Australians, foreign aid and immigrants

From a netfriend:

Recent postings have raised issues of overseas aid and asylum seekers.

Governments of all colours are regularly berated for low levels of aid. While we can't be flies on the wall at Costello family gatherings, we are treated to Tim's statements and media beatups on their alleged quarrels. Imagine, two brilliant legal minds across the table expressing such opposing views.

Are we jumping on a bandwagon here?

Private individuals outscored government aid to World Vision by $20 million, jointly raising over $140 million. This is a pittance as we try to even imagine the plight of people blighted by drought, civil wars, "ethnic cleansing" and religious persecution.

But if we check our respective incomes, it's private individuals who should be hanging our heads in shame. For governments only have the money we give them from taxation, registrations and fines. Admittedly, the Victorian government is blurring the gap between taxation and fines in attempts to cover its financial ineptitude, but our combined national personal income is way beyond that of the governments that we have to support.

This may appear simplistic, but no government - not even if they gang up on us in self-perpetuating, competitive and points-scoring triads the way they do in Australia - can tax us more than we earn.

Having opened one can, in deference to South American parrots, let's make it toucans!

I believe vociferous condemnation of Christians in government ignores Paul's plea in Philippians 2. I'm so pleased for their sake that they are brothers and sisters in Christ - if they weren't we could really open up both barrels!

Regarding treatment of asylum seekers, Australia is one of a handful of nations with a population growth policy. The old European colonial powers are turning their backs on those they colonised, so we are under increasing pressure. I thought Andrew Denton's interview with Amanda Vanstone expressed her dilemma. Nobody wants to put people behind bars, but if people smugglers imagine that they can make piles of money from telling families that their children provide them with automatic acceptance to Australian citizenship, they have to be stopped. And the phone home factor from the detention centres to prospective seekers is proving to be a deterrent to these profiteers.

I believe that our governments need to recognise that we inhabit one of the world's least developed nations. If we could envision and enact developments for the north and west, we could sustain political and economic freedom for millions more people, and ease the pressure in the process.

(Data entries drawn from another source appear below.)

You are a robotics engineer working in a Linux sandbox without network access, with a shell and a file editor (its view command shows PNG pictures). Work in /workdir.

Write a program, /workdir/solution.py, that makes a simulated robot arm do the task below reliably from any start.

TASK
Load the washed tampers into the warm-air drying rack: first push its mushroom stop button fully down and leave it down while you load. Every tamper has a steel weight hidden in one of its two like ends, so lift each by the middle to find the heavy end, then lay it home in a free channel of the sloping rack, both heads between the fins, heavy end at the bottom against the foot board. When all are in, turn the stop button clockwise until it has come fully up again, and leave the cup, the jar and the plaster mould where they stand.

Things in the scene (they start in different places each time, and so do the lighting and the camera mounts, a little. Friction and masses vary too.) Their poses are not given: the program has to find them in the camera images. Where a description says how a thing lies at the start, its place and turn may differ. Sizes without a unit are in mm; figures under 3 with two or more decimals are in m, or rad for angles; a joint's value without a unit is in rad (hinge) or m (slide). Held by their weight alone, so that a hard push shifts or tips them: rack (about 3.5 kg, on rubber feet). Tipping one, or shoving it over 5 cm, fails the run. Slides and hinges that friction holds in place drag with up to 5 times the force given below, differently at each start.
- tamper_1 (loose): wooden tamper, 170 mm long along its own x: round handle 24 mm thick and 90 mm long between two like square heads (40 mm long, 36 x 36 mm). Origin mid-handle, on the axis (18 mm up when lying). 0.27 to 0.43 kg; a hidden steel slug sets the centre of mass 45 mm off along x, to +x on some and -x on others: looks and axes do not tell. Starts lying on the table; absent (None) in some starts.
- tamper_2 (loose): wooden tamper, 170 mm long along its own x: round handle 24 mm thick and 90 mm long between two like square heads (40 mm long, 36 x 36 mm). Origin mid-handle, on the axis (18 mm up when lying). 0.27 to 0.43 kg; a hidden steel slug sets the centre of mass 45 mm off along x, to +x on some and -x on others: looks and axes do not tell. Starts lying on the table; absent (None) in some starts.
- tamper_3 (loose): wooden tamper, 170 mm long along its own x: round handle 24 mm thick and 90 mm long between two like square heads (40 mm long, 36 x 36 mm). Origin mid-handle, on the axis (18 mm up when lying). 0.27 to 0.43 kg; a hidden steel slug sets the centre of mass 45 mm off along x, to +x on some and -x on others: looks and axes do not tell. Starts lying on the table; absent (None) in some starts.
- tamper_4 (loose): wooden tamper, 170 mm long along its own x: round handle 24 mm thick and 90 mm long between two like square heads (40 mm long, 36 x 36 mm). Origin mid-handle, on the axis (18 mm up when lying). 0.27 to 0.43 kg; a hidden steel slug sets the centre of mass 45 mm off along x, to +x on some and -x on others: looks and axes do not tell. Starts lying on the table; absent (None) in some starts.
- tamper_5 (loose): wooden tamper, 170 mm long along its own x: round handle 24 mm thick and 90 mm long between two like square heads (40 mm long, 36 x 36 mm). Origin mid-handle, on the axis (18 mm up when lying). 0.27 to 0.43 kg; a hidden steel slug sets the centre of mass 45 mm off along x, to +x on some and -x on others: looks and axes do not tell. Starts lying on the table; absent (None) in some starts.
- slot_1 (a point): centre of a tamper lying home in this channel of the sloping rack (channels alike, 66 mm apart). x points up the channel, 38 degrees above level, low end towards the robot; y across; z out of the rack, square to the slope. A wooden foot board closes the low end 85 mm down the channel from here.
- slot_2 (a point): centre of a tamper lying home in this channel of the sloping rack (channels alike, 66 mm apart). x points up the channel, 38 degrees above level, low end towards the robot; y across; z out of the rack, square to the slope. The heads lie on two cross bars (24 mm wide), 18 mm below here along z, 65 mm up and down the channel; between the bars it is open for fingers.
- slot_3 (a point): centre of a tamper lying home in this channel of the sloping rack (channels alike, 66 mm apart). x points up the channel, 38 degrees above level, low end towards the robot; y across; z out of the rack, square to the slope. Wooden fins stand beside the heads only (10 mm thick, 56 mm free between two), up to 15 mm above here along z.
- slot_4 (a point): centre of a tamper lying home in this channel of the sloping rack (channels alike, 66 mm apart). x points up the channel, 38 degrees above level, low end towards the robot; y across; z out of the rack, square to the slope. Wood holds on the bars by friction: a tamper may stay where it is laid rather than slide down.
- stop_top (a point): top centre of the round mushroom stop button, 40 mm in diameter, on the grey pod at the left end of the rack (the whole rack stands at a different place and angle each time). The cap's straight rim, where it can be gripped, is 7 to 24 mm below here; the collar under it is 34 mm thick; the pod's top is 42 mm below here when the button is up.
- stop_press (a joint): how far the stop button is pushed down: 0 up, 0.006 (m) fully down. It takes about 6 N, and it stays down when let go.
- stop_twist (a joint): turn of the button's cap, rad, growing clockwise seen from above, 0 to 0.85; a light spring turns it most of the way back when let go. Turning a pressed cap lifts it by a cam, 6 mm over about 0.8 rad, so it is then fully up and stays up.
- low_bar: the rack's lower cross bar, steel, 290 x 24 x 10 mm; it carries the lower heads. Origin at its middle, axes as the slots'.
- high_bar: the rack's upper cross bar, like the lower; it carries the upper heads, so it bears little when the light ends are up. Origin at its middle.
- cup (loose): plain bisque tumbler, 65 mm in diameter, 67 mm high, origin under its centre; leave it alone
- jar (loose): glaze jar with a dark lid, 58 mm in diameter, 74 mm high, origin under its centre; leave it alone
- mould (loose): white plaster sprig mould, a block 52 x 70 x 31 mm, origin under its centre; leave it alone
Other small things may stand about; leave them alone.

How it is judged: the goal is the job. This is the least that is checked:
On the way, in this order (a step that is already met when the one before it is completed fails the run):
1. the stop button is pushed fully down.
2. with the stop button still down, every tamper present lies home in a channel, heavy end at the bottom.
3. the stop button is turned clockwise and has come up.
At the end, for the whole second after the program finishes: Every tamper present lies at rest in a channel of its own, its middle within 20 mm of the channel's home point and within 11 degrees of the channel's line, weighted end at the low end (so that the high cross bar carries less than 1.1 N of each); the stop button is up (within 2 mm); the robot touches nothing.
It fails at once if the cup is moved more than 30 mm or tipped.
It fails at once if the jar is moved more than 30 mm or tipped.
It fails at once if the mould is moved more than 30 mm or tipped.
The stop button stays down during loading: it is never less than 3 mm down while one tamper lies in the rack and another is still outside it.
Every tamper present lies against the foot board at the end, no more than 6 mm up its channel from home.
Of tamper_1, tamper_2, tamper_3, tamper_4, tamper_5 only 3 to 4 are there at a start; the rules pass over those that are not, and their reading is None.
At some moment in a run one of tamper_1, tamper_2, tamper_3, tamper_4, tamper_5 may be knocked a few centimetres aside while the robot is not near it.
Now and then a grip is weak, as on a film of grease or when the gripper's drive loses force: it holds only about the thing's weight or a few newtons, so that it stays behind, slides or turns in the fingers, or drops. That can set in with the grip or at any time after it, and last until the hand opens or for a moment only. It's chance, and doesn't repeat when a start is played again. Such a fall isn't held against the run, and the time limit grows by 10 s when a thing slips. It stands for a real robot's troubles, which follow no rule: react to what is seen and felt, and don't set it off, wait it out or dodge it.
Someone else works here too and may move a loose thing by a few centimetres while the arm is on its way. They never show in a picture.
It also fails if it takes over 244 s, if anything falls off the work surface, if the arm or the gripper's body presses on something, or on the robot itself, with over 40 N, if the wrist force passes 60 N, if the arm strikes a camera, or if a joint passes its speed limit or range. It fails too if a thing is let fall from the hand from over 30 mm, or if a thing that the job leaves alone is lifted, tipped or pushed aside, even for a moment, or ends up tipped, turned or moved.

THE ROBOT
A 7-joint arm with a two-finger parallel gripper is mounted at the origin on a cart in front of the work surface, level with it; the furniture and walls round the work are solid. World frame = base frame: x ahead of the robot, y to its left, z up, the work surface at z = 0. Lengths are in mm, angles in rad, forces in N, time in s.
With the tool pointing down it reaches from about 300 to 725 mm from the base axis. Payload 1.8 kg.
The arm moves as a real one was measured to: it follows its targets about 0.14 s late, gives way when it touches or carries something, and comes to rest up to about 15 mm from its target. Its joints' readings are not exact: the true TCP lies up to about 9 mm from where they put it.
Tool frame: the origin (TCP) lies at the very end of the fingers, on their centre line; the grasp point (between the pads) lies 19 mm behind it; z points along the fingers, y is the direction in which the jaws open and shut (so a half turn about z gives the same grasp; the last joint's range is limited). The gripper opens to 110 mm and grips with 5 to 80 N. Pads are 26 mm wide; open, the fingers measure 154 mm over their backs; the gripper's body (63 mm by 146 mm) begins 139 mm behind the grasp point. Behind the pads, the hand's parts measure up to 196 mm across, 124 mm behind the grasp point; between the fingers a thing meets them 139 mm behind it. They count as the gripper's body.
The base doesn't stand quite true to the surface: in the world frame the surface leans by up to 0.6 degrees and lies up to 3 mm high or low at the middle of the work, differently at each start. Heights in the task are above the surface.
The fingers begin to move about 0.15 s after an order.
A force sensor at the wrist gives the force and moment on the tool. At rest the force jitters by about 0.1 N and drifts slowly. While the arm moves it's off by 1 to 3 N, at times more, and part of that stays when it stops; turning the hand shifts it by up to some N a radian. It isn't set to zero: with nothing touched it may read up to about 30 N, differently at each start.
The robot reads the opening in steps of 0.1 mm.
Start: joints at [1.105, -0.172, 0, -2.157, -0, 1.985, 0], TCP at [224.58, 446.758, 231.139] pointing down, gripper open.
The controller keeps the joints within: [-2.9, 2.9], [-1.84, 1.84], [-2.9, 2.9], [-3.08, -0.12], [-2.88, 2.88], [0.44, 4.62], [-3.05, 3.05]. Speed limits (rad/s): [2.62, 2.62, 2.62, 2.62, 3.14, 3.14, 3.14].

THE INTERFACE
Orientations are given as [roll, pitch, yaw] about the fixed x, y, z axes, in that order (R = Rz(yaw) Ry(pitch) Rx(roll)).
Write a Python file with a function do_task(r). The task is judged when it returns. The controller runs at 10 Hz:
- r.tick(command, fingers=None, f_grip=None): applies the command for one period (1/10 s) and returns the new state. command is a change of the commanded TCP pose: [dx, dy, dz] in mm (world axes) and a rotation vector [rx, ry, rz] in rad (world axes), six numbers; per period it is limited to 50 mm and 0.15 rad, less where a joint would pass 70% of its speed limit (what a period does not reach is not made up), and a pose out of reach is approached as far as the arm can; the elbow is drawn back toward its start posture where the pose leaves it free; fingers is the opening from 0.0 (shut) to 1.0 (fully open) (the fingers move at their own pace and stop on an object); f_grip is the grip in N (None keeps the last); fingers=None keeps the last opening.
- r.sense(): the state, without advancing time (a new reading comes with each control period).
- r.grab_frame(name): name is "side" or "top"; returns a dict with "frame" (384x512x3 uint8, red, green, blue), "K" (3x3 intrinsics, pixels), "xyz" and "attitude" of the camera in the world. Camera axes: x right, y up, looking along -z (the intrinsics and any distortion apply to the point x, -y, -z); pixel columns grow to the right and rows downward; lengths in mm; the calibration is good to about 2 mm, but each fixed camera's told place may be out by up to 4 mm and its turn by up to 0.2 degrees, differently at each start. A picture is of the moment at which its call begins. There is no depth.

But bureaucratic delays are an absurd part of the equation. I joined a community campaign here to secure residency for a Chinese couple (from Singapore and from Hong Kong, so they had no home country that would take them or their children.) Immigration was trying to oust them after twenty years, during which time they had developed successful businesses that were employing people of all races and been very active in the community. Thankfully we were successful, but staff could have been far more gainfully employed in weeding out the fake from the fair dinkum to reduce the backlog.

But more pertinently, if we personally have the guts to take strangers off the streets to live in our homes for as long as they wish, even if we have seen them pay the taxi that brought them to our front door, we may criticise. But if we are reluctant to do this, maybe we could improve on the conversation by remaining silent.

In the end, it's difficult to pray for those we criticise, and difficult to criticise those we pray for . We can choose to be advocate or we can try to be judge - with a partial view of the whole picture. We can't delude ourselves by imagining that we qualify for both jobs.

Come to think of it, only one person I know has feet big enough to fill those shoes. Nobody else comes to mind.